Dad? she’d said. We’re leaving. Four more days. We’re doing it.

He’d turned his back to her then. There’d been a television behind the bar, and he fixed his eyes to it. Have a good trip, he said.

It’s not a trip. Do you understand? We’re moving there. I’m moving away, Dad.

Yeah, I know.

She grabbed his shoulders and turned him on his stool so that he had to look at her. Daddy, please.

He watched her for a moment, shaping her face out of the unraveling world. He was so drunk. The sun was still up, filtering through the dusty windows of the bar. Her eyes were tearing up. What, he said. What. What you want from me?

Davis releases a long sigh, and leans back in his chair. “I got a Sam and Lila Delacroix. That sound right?”

Beltrane’s heart turns over. “That’s her. Lila. That’s her.”

Davis jots the address and phone number down on a sticky note, and passes it across to Beltrane. “Guess it’s your lucky night,” he says, though his voice is flat.

Beltrane stares at the number in his hand, a faint, disbelieving smile on his lips. “You call her for me?”

Davis leans back in his chair and smiles. “What, right now? It’s almost midnight, Mr. Beltrane. You can’t call her now. She’ll be in bed.”

Beltrane nods, absorbing this.

“Look, I keep a mattress in the closet for when I don’t make it home. I can pull it out for you. You can crash right here tonight.”

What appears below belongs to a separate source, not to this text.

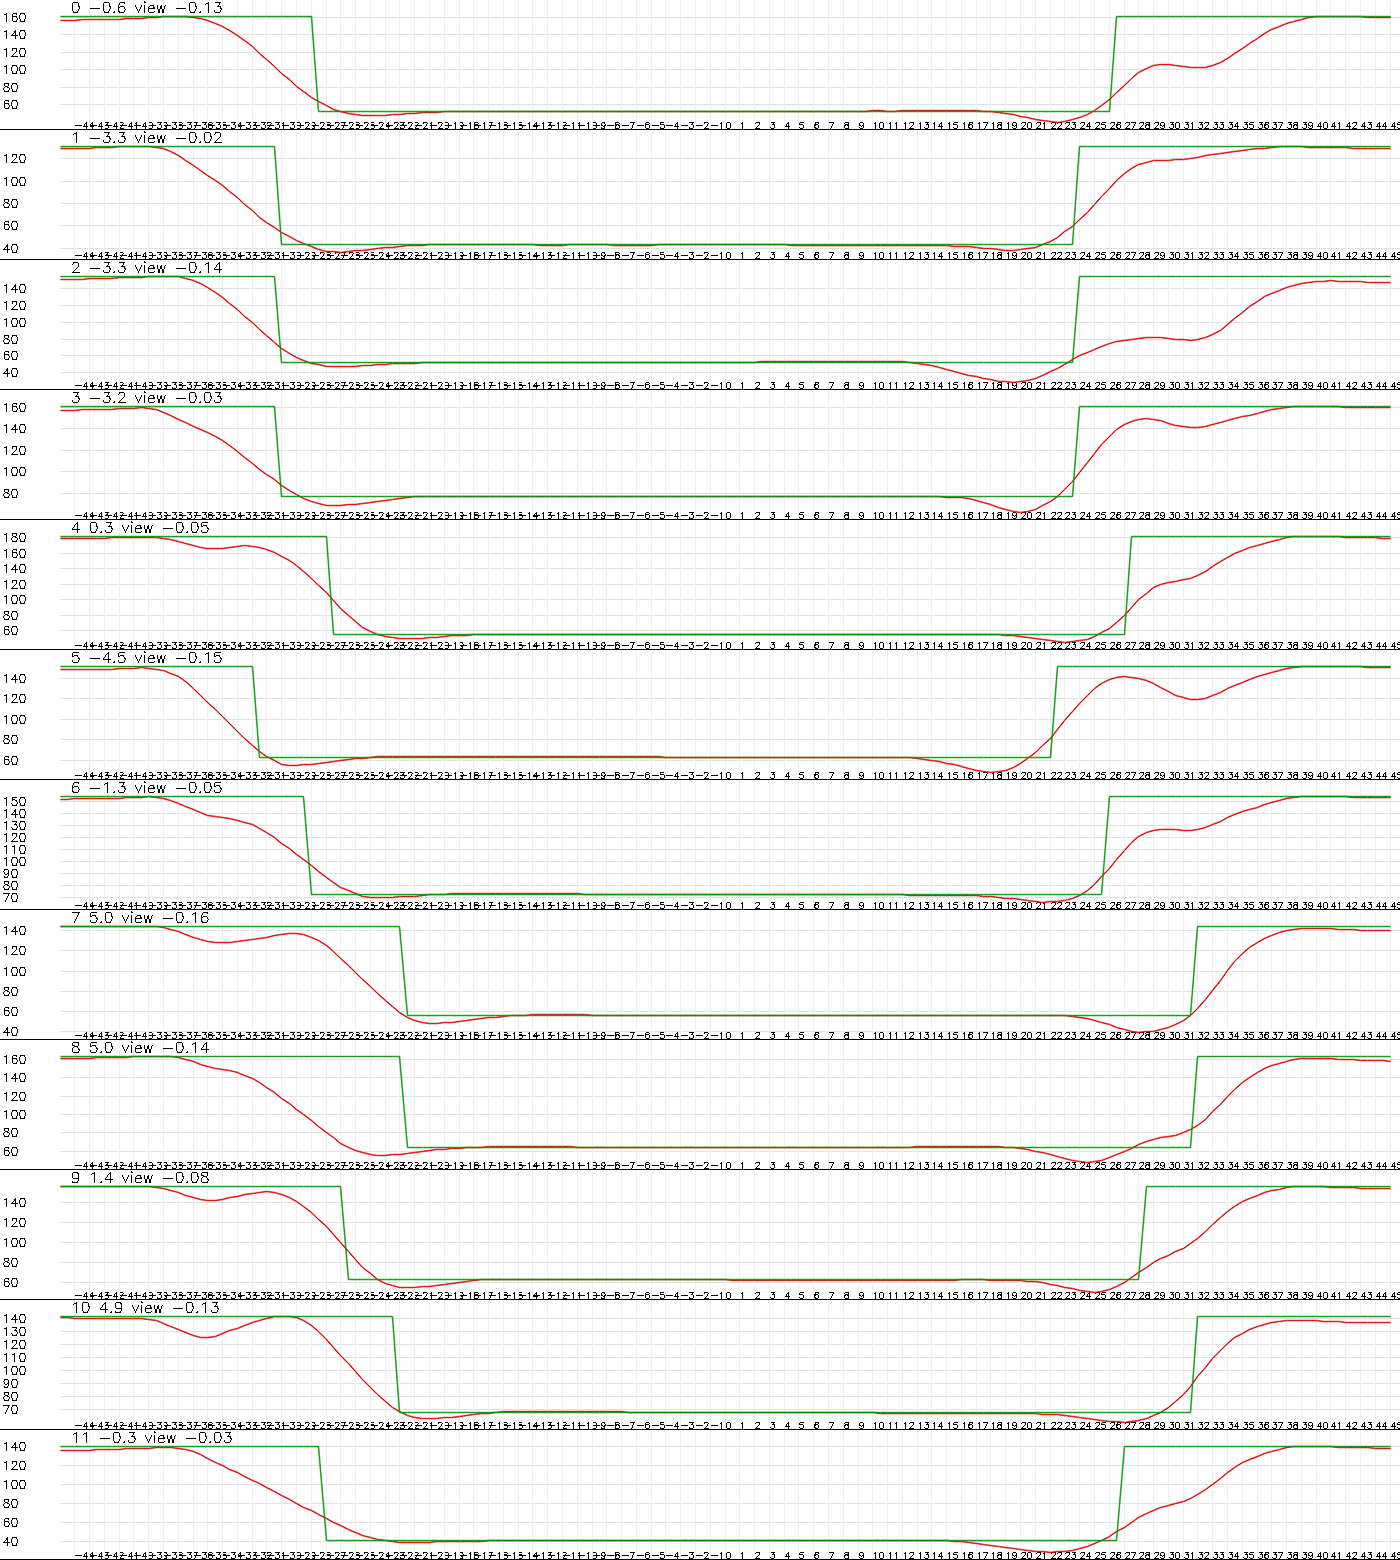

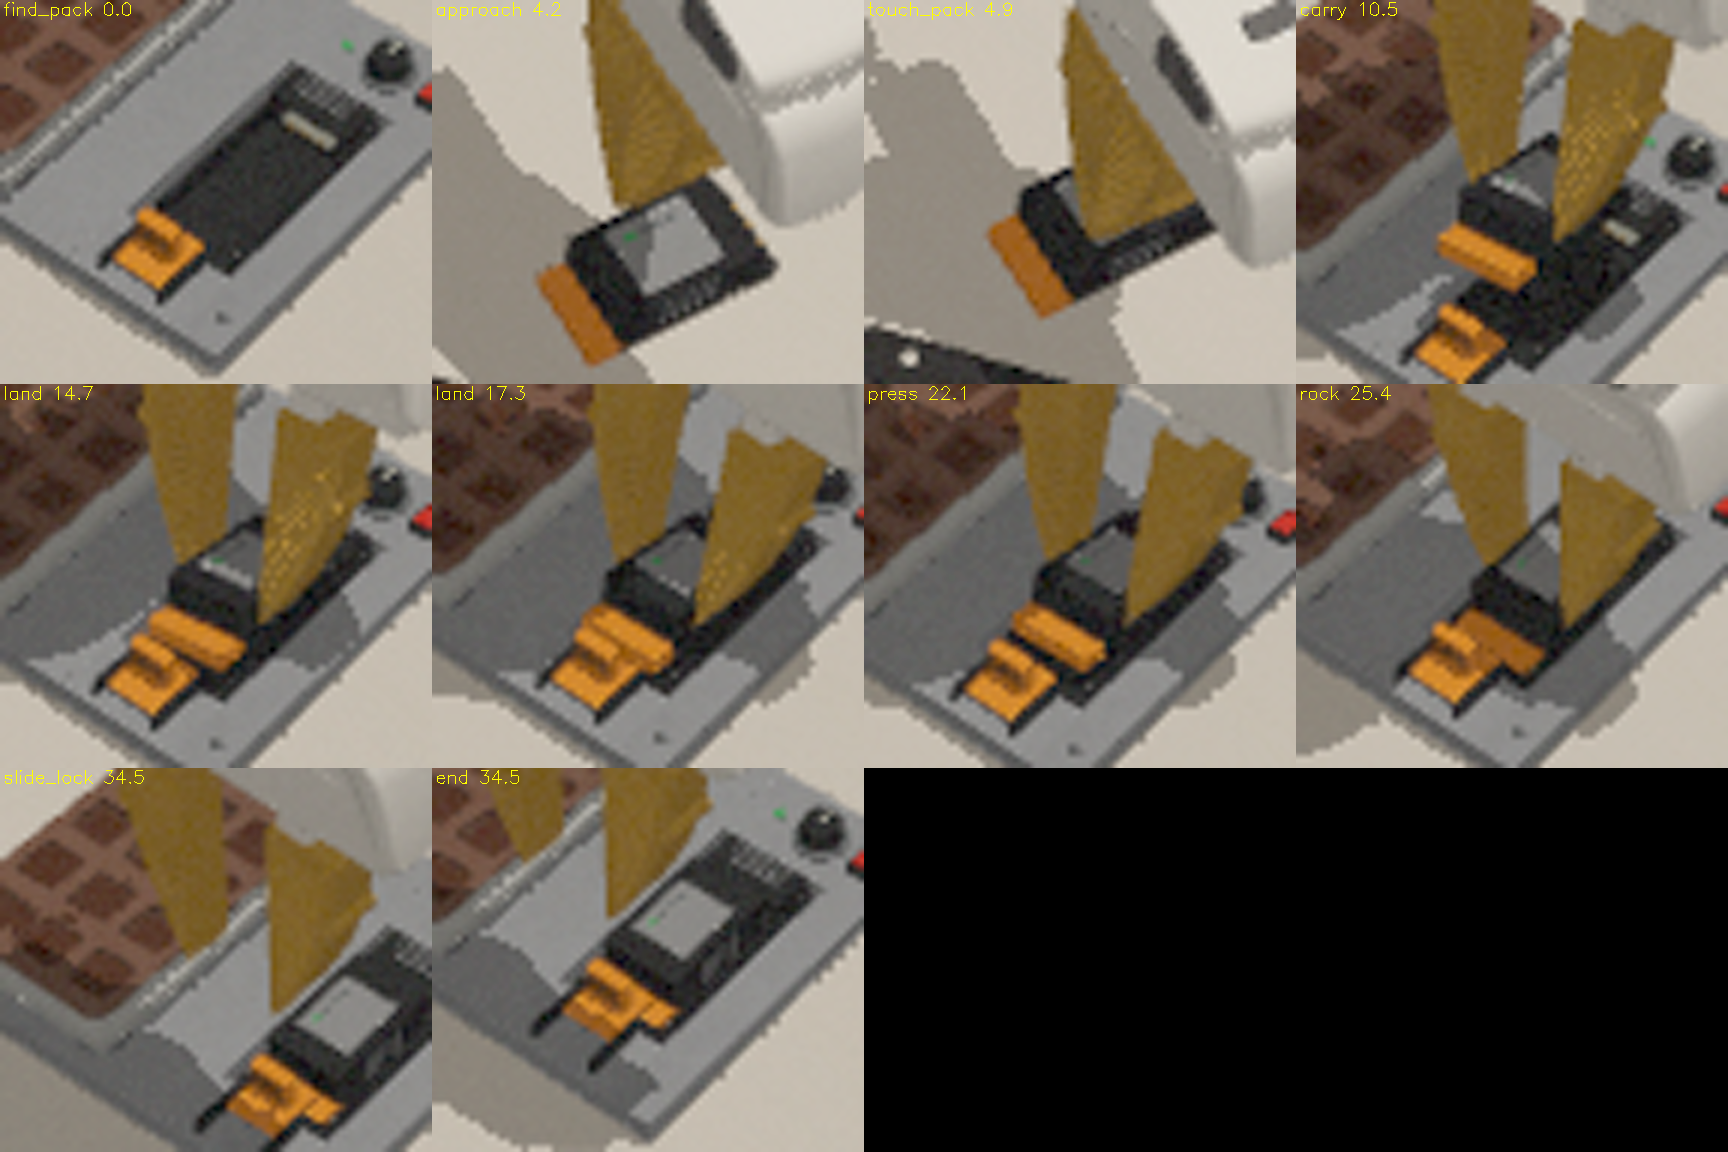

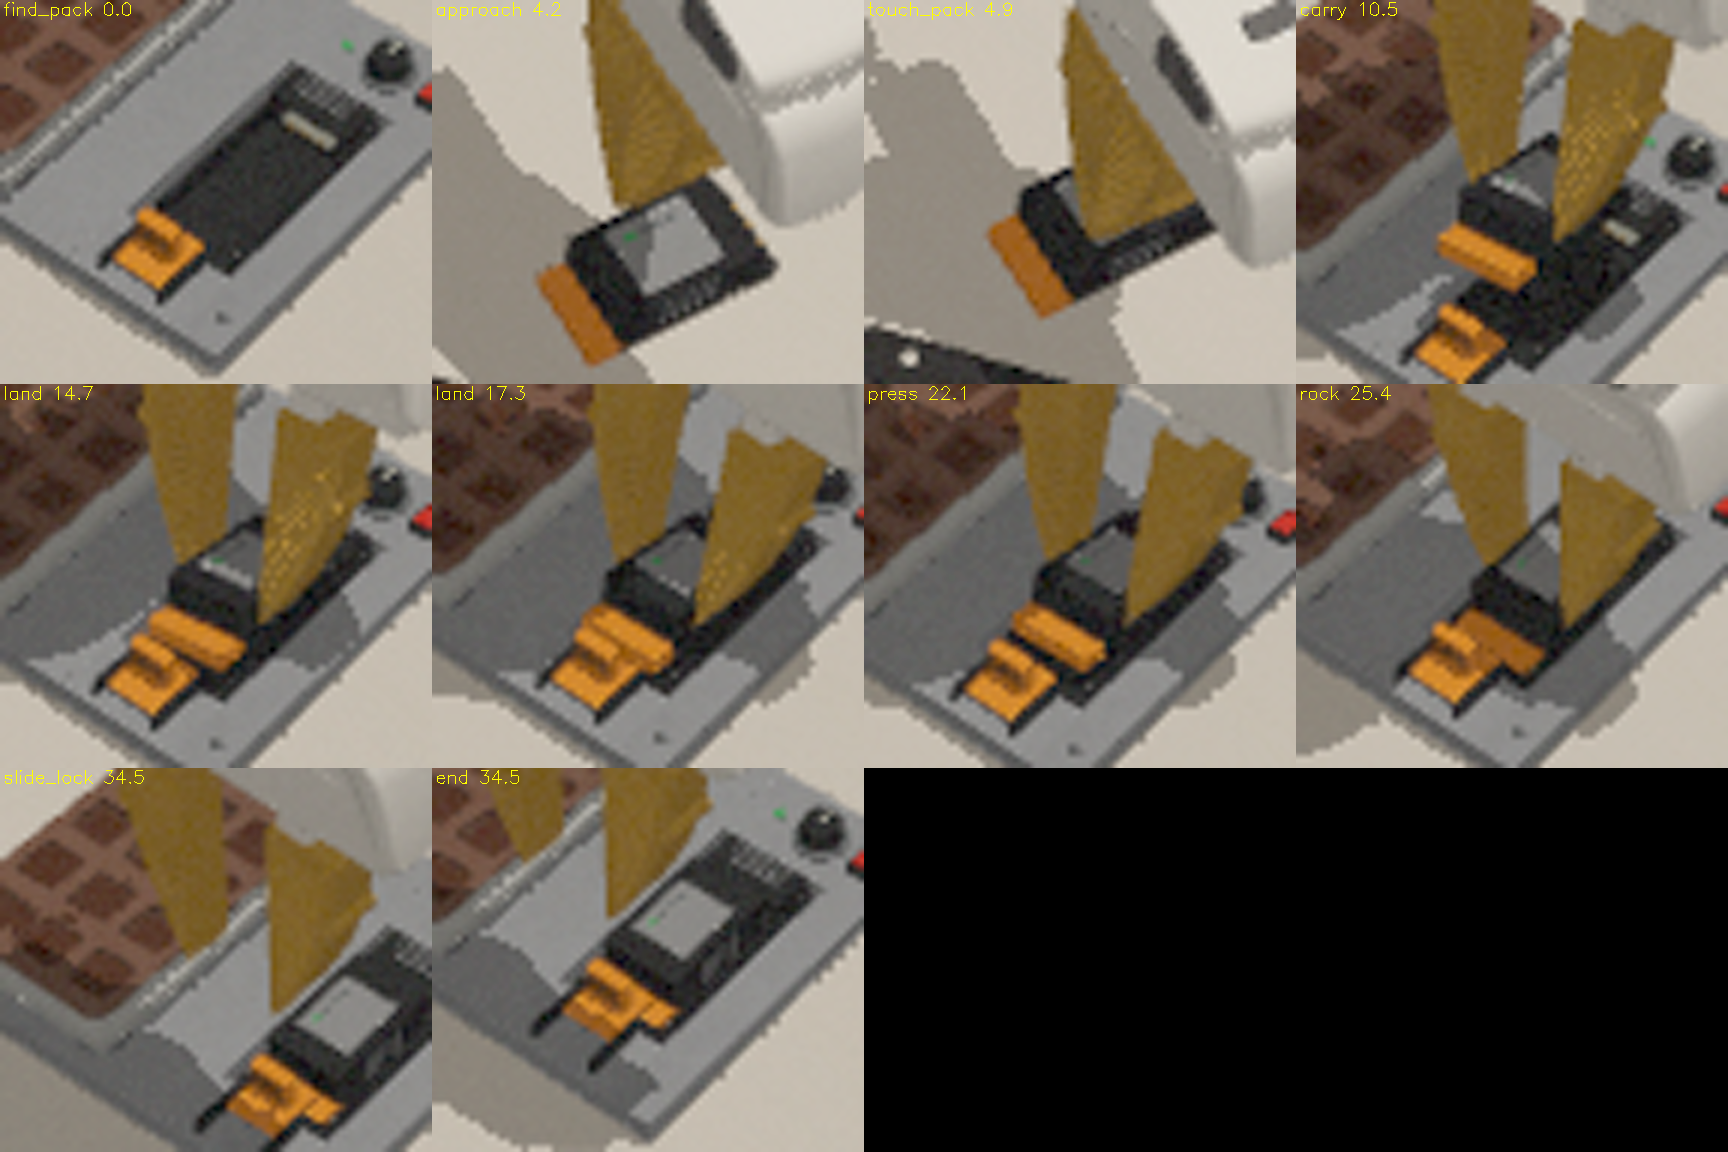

Beltrane nods again. The thought of a mattress overwhelms him, and he feels his eyes tearing up. His mind skips ahead to tomorrow, to wondering about how soft the beds might be in Lila’s home, if she’ll let him stay. He wonders what it will feel like to wake up in the morning and smell coffee and breakfast. To have someone say kind things to him, and be happy to see him. He knew all those things once. They were a long time ago.

“You have a problem,” Davis says.

The words push through the dream, and it’s gone. He waits for his throat to open up again, so he can speak. He says, “I think I’m haunted.”

Davis keeps his eyes locked on him. “I think so too,” he says.

Beltrane can’t think of what else to say. His hand rubs absentmindedly over his chest. He knows he can’t see his daughter while this is happening to him.

“I was haunted once, too,” Davis says quietly. He opens a drawer in his desk and withdraws a pack of cigarettes. He extends one to Beltrane and keeps one for himself. “Then the ghost went away.”

Beltrane stares at him with an awed hope as Davis slowly fishes through his pockets for a lighter. “How you get rid of it?”

Davis lights both cigarettes. Beltrane wants to grab the man, but instead he takes a draw, and the nicotine hits his bloodstream. A spike of euphoria rolls through him with a magnificent energy.

“I don’t want to tell you that,” Davis says. “I want to tell you why you should keep it. And why you shouldn’t go see your daughter tomorrow.”

Beltrane’s mouth opens. He’s half smiling. “You crazy,” he says softly. “What do you think of, when you think of New Orleans?”

He feels a cramp in his stomach. His joints begin sending telegraphs of distress. He can’t let this happen. “Fuck you. I’m leaving.” Davis is still as Beltrane hoists himself out of his chair. “The shelter won’t let you back in. You said it yourself, you gave up the bed when you left. Where are you going to go?”

“I’ll go to Lila’s. It don’t matter if it’s late. She’ll take me in.”

“Will she? With streets winding through your body? With lamps in your eyes? With rain blowing out of your heart? No. She will slam that door in your face and lock it tight. She will think she is visited by something from hell. She will not take you in.”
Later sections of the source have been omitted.